Araştırmacılar 8,23 gözyaşı filminin göz küresi, korneal yüzey ve göz kapağı konjonktival dokularının bakım ve bütünlüğüne yardımcı olduğunu bu nedenle bezin total ekstripasyonunun köpeklerde iyatrojenik keratokonjonktivit sika'nın bildirilen nedenlerinden biri olduğunu ifade etmişlerdir. Yapılan çeşitli çalışmalarda üçüncü göz kapağı bezinin cerrahi olarak çıkarılmasının Schirmer gözyaşı test değerlerinin %29-57 oranında azalmasına neden olduğunu göstermiştir. Bezin çıkarılmasının, köpeklerde KKS'nin gelişme olasılığını % 42.8 arttırmakta ve KKS'ya duyarlı olan birçok ırkta daha da ciddi olmaktadır 20.

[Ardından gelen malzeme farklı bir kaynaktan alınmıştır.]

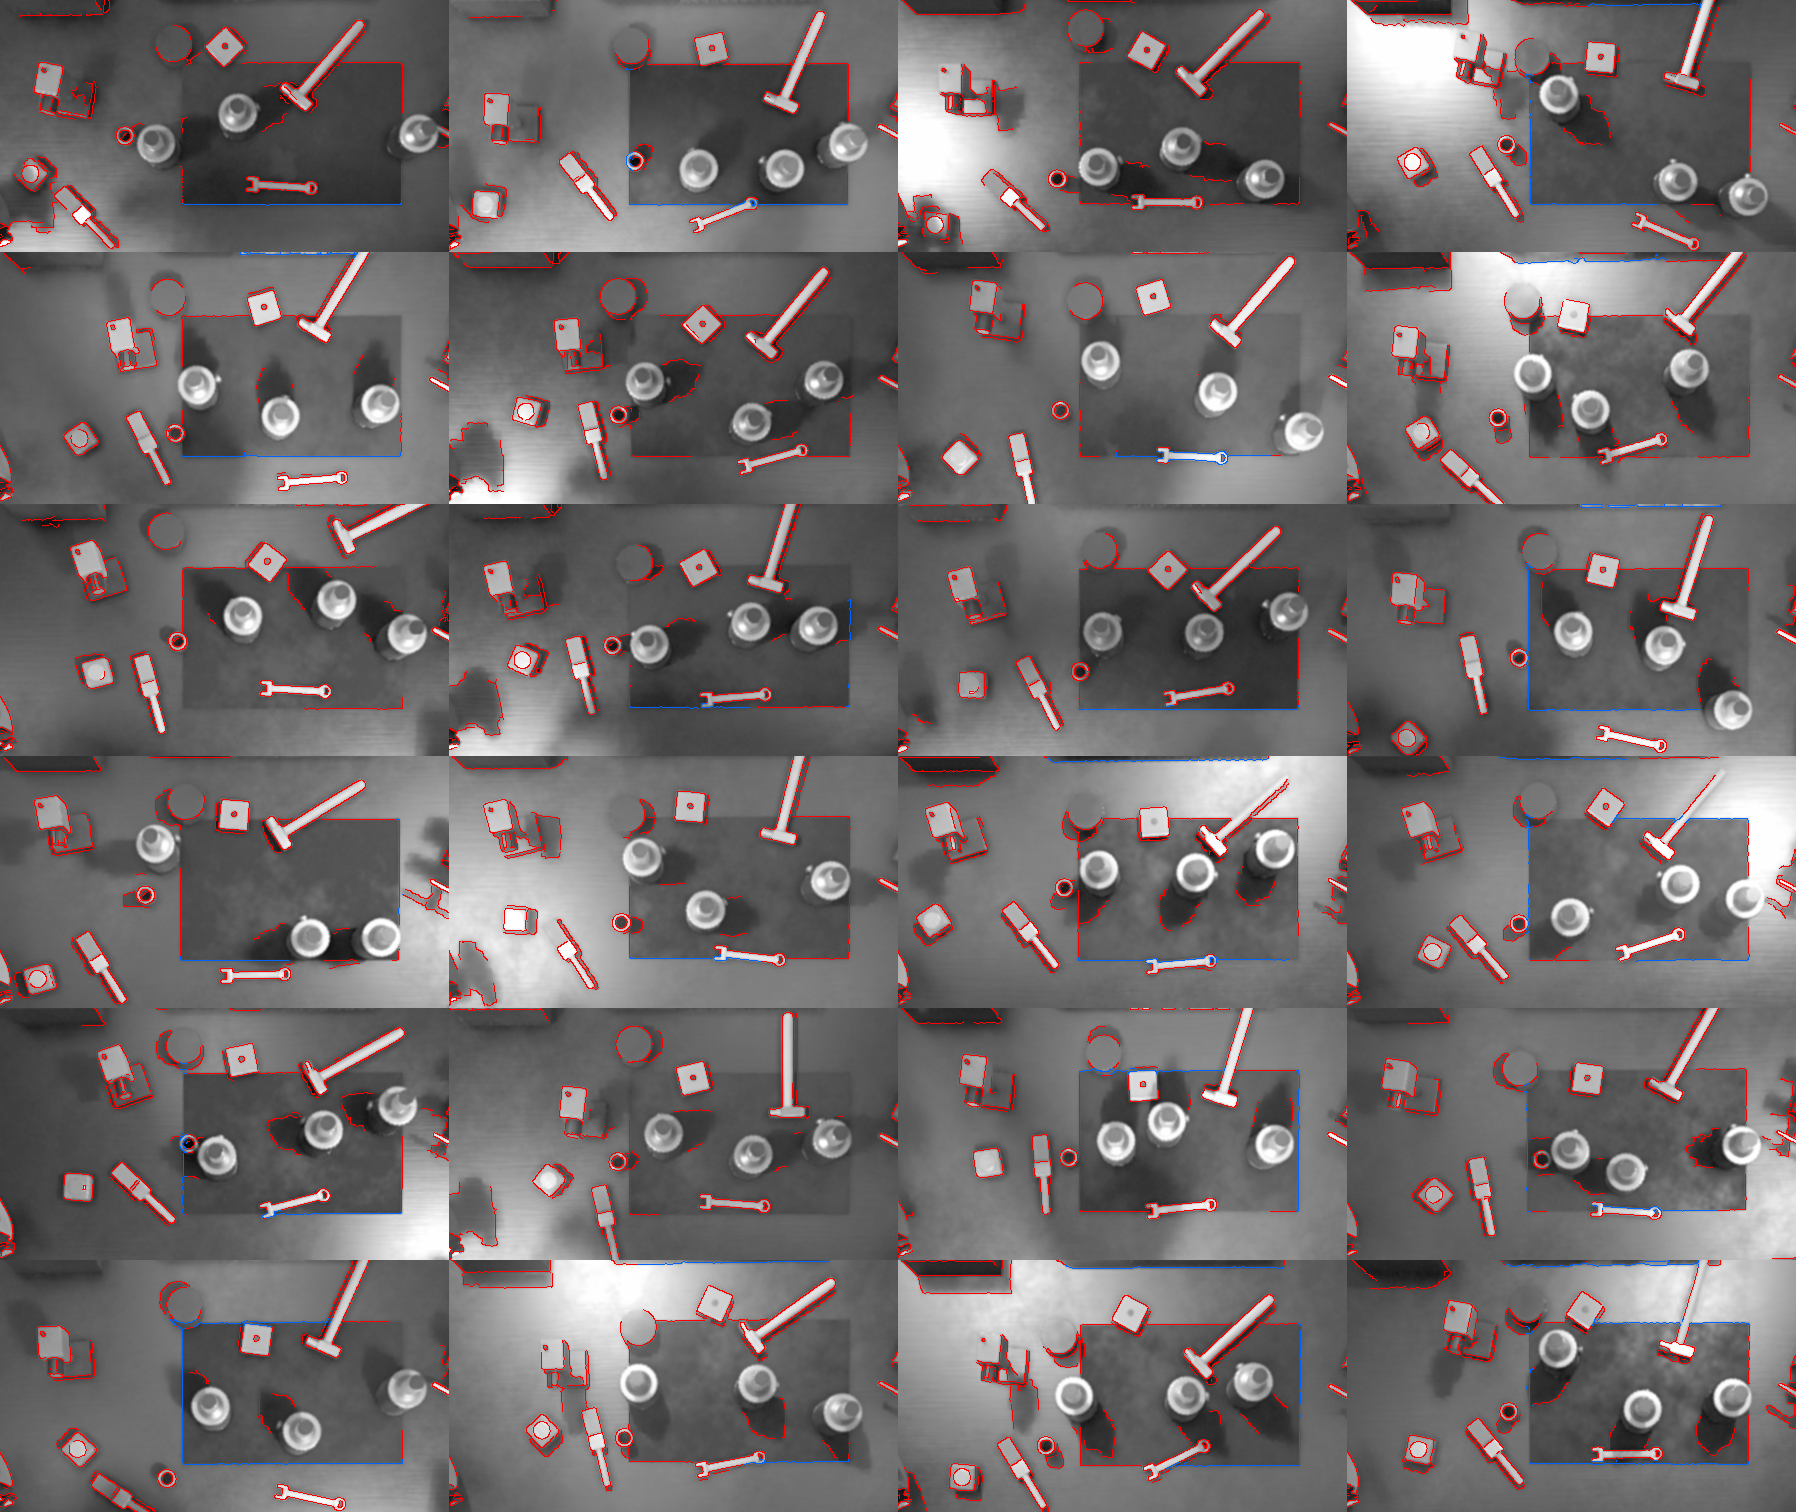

Kiraz göz şikayeti ile getirilen vakaların, yapılan klinik muayenelerinde 5 vakada KKS, 4 vakada gözyaşı kalite ve miktarında azalma, 2 vakada entropion ve 2 vakada da ektropion gibi ek göz sorunlarıyla da karşılaşıldı. Gözyaşı fonksiyonunun değerlendirilmesi Schirmer test I kullanılarak yapıldı. Dört köpekte gözyaşı miktarının ortalam 7 mm/dakika (6-8 mm/dk) olduğu görüldü. Beş vakada ise göz yaşı miktarında azalma ile birlikte (0-5 mm/dk) mukopurulent KKS, korneal yangı, ülserasyon ve pigmentasyonda durumları da tespit edildi. Vakaların postoperatif yapılan kontrollerinde ise gözyaşı miktarının normal sınırlarda (14-24 mm/dk) olduğu görüldü.
Bu nedenle, bezin Morgan cep tekniği ile cerrahi olarak yeniden konumlandırılması tercih edilmektedir 11. Kelawala ve ark. 21 bezin cerrahi olarak yeniden konumlandırılmasının kolay ve daha az komplikasyon ile daha büyük bir başarı oranına sahip olduğunu bildirmişlerdir. Ayrıca üçüncü göz kapağı bezinin kanallarını etkilemediğini vurgulamışlardır. Bu nedenle başarı oranı ve müşteri memnuniyeti dikkate alındığında, köpeklerde ÜGBP yeniden konumlandırılması için bu tekniği önermişlerdir.
Yapılan bu çalışmada olguların sadece birinde postoperatif onuncu günde yapılan kontrollerde olgunun nüks ettiği görüldü. Hayvan sahibinin koruyucu amaçla uygulanan Elizabeth yakalığını operasyondan 3 gün sonra, çıkartması neticesinde hayvanın kendisine zarar vermesi sonucunda oluştuğu tespit edildi. Bunun dışında her hangi bir komplikasyonla karşılaşılmadı.
Sonuç olarak; bazı köpek ırklarında sık karşılaşılan ÜGBP vakalarının sağaltımında Morgan cep yönteminin uygulamasının kolay ve etkili olduğu kanısına varılmıştır.